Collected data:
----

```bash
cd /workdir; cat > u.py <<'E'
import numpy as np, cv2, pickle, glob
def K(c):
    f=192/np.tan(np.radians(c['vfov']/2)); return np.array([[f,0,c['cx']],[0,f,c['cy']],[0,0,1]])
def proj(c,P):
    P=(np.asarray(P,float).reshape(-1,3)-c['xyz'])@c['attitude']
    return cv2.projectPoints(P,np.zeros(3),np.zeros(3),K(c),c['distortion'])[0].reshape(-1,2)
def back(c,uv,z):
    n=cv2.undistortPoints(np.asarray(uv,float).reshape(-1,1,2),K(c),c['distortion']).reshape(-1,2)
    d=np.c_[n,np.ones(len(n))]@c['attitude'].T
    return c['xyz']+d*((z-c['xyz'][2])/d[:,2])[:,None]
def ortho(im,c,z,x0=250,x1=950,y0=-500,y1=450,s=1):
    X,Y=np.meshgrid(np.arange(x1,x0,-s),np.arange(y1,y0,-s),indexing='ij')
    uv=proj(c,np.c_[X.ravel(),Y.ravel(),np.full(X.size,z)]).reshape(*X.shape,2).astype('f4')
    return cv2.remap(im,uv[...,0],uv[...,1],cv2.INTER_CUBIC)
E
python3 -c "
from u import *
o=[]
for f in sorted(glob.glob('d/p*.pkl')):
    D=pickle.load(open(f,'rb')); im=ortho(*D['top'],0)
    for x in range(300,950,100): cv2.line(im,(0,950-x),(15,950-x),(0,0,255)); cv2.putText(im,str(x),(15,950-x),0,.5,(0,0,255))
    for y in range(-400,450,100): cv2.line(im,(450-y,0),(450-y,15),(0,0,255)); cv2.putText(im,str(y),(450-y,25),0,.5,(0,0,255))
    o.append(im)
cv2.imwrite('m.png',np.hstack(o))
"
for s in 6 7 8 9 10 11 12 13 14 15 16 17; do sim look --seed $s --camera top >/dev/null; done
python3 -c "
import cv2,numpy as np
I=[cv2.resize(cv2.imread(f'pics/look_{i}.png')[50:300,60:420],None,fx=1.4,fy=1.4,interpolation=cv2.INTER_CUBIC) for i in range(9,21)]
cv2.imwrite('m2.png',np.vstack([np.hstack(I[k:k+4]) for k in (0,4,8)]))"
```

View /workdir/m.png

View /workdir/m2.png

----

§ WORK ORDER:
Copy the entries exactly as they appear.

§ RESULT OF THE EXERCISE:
```bash
cd /workdir; cat > u.py <<'E'
import numpy as np, cv2, pickle, glob
def K(c):
    f=192/np.tan(np.radians(c['vfov']/2)); return np.array([[f,0,c['cx']],[0,f,c['cy']],[0,0,1]])
def proj(c,P):
    P=(np.asarray(P,float).reshape(-1,3)-c['xyz'])@c['attitude']
    return cv2.projectPoints(P,np.zeros(3),np.zeros(3),K(c),c['distortion'])[0].reshape(-1,2)
def back(c,uv,z):
    n=cv2.undistortPoints(np.asarray(uv,float).reshape(-1,1,2),K(c),c['distortion']).reshape(-1,2)
    d=np.c_[n,np.ones(len(n))]@c['attitude'].T
    return c['xyz']+d*((z-c['xyz'][2])/d[:,2])[:,None]
def ortho(im,c,z,x0=250,x1=950,y0=-500,y1=450,s=1):
    X,Y=np.meshgrid(np.arange(x1,x0,-s),np.arange(y1,y0,-s),indexing='ij')
    uv=proj(c,np.c_[X.ravel(),Y.ravel(),np.full(X.size,z)]).reshape(*X.shape,2).astype('f4')
    return cv2.remap(im,uv[...,0],uv[...,1],cv2.INTER_CUBIC)
E
python3 -c "
from u import *
o=[]
for f in sorted(glob.glob('d/p*.pkl')):
    D=pickle.load(open(f,'rb')); im=ortho(*D['top'],0)
    for x in range(300,950,100): cv2.line(im,(0,950-x),(15,950-x),(0,0,255)); cv2.putText(im,str(x),(15,950-x),0,.5,(0,0,255))
    for y in range(-400,450,100): cv2.line(im,(450-y,0),(450-y,15),(0,0,255)); cv2.putText(im,str(y),(450-y,25),0,.5,(0,0,255))
    o.append(im)
cv2.imwrite('m.png',np.hstack(o))
"
for s in 6 7 8 9 10 11 12 13 14 15 16 17; do sim look --seed $s --camera top >/dev/null; done
python3 -c "
import cv2,numpy as np
I=[cv2.resize(cv2.imread(f'pics/look_{i}.png')[50:300,60:420],None,fx=1.4,fy=1.4,interpolation=cv2.INTER_CUBIC) for i in range(9,21)]
cv2.imwrite('m2.png',np.vstack([np.hstack(I[k:k+4]) for k in (0,4,8)]))"
```

View /workdir/m.png

View /workdir/m2.png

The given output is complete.